Philippe Muyl ? A la réalisation d’un film chinois ? Passé l’étonnement à la vue du nom du réalisateur du Promeneur d’oiseau, et après avoir remarqué qu’il s’agissait d’une coproduction sino-française, beaucoup ont dû se poser des questions. Pourquoi le réalisateur du Papillon est allé faire un film chinois ? Il y a deux raisons à cela : la première, et la plus singulière, c’est que Le Papillon, comédie dramatique sortie en 2002 avec Michel Serrault dans le rôle-titre, est l’objet d’un véritable culte en Chine. En effet, car si le film n’a jamais été exploité commercialement dans l’Empire du milieu, le piratage et Internet (l’un des seuls moyens de découvrir des films étrangers en Chine) et un bouche-à-oreille certain ont donné au film de Philippe Muyl une aura qu’il n’a jamais connu en France. La chanson du générique est devenue très célèbre et a fait l’objet d’une véritable mode. La deuxième raison c’est que, si vous ne le saviez pas encore, un traité a été signé en 2010 entre la Chine et la France visant à la coproduction d’œuvres cinématographiques : Lao Wai de Fabien Gaillard et Le Totem du loup de Jean-Jacques Annaud en ont eux aussi bénéficié.

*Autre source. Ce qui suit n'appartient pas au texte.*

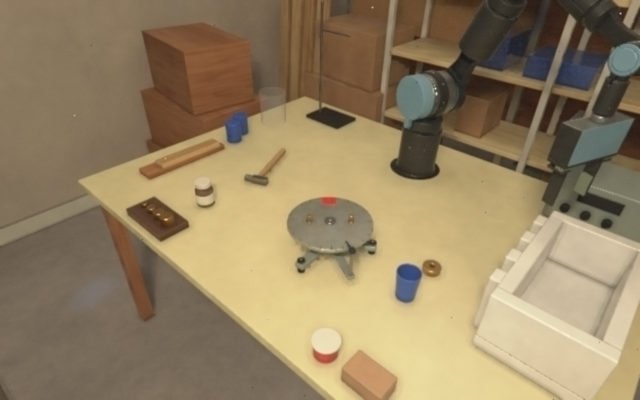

A l’origine, Le Promeneur d’oiseau devait être un remake du Papillon, mais dû à l’absence de symbolique de l’insecte en Chine, il a été remplacé par un oiseau, le huan mei – de fils en aiguilles, le projet a été totalement réécrit. Plusieurs années de repérage plus tard, le film de Muyl sort dans nos salles. Les similitudes avec Le Papillon sautent rapidement aux yeux : s’il fallait résumer les deux films en une ou deux phrases, elles seraient probablement presque identiques. Mais si Le Papillon était relativement anecdotique car au final bien commun pour le spectateur français, Le Promeneur d’oiseau se révèle rapidement une véritable aventure exotique. Les paysages sont magnifiques, et Muyl (ainsi que son chef op chinois) savent les capter à merveille. C’est beau, c’est apaisant, transformant ce road movie classique en véritable plongée dans la beauté naturelle du paysage chinois.
Et ça nous fait d’autant plus regretter l’absence d’originalité du Promeneur d’oiseau. Les acteurs sont très convaincants, Muyl s’est fait suffisamment conseiller pour ne pas commettre de grossières erreurs dans les mœurs chinoises, et la mise en scène est indéniablement très réussie. C’est certain que cette façon de filmer la Chine tranche véritablement avec le cinéma engagé des Jia Zhang Ke et comparses, mais elle apporte son lot de fraicheur, une façon d’aborder les émotions et la mise en scène (très posée) qu’on ne voit que trop rarement dans le cinéma chinois – d’où l’intérêt de la coproduction.
A défaut d’être inoubliable, Le Promeneur d’oiseau est une réussite formelle irréfutable. Outre la maîtrise technique de l’ensemble, l’apport de savoir-faire des deux « cinéma » très différents (la Chine et la France) donne une singularité à une production qui serait autrement tombée dans le déjà-vu. En surpassant par la même occasion son aîné, Le Papillon, Le Promeneur d’oiseau est un film abouti qui ravira les amateurs d’émotions facile et d’environnements dépaysant. Une aventure humaine touchante et rafraîchissante.